The problem of negative interest rates directly damages the business in our country. Big banks in Bulgaria have been getting a hefty “fee” for about a year to maintain large corporate deposits, it is clear from their tariffs, a Mediapool check shows.
Bankers explain the change with decisions of the Bulgarian National Bank (BNB), which are, however, in fact, the result of the policies of the European Central Bank and international markets. Since the beginning of 2016, the BNB has been collecting negative interest rates on banks’ over-reserves, which was initially -0.4%. However, in October 2017, the percentage was changed to -0.6%. Similar fees are also levied on government accounts with the BNB, including the Silver Pension Fund, which has been deposited at around -0.20%. The result is a paradoxical situation in which the BNB is currently profiting from the yield on its liabilities (that is, negative interest rates on excess reserves and accounts) rather than on its assets (investments in foreign government securities). In 2018, the central bank lost BGN 60 million in government securities investments but earned EUR 18 million in negative interest rates and EUR 46 million in gold revaluation.
The big banks were quick to respond to the new BNB levy, introducing a salt cap for large corporate deposits of 0.60% in the spring of 2018. The ‘cash storage fee’ in question plays the role of a negative interest rate which cannot be legal.
The largest bank in Bulgaria – UniCredit Bulbank – collects a “fee” of 0.60% per annum on corporate deposits for the excess of more than BGN 3 million, it is clear from its tariff. For the funds over BGN 2 million, it is 0.60% on an annual basis and for the excess over BGN 10 million, it is 1%. DSK Bank’s monthly “cash” charge is 0.60% annually for amounts over BGN 1 million. The UBB cash storage fee is 0.50% annually for amounts of over BGN 2 million. Fibank’s tariff (Fibank ) does not appear to charge a cash deposit on business deposit accounts.

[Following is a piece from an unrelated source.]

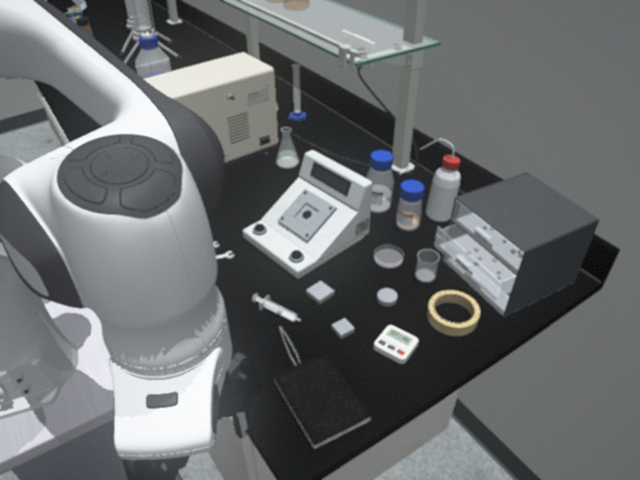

The problem of negative interest rates is deepening globally, and the end of the trend towards zero and negative interest rates is not yet visible.
There are even absurdities, such as the placing on the market of the first mortgage with a negative interest rate. The product is the third-largest bank in Denmark, Jyske Bank, which has begun offering its customers a 10-year loan at an interest rate of -0.5%, according to the British newspaper “Guardian”. In practice, the bank pays to get rid of its available funds, although the negative rate does not include fees.
No less strange is the situation in Switzerland. There, several banks have already announced negative interest rates on larger deposits of individuals. For example, as of November 1, UBS, the country’s largest bank, has introduced a “fee” of 0.75% on retail deposits worth more than 2 million francs, Reuters reported.
There is a debate in Germany these days about banning negative interest rates on deposits from small savers. Such a measure was proposed by the governing authorities in Bavaria, but the banking sector is against the restriction because it can lead to destabilization. Federal Finance Minister Olaf Scholz, however, said he would explore legislative options to ban the introduction of penalty interest on deposits of up to 100,000 euros.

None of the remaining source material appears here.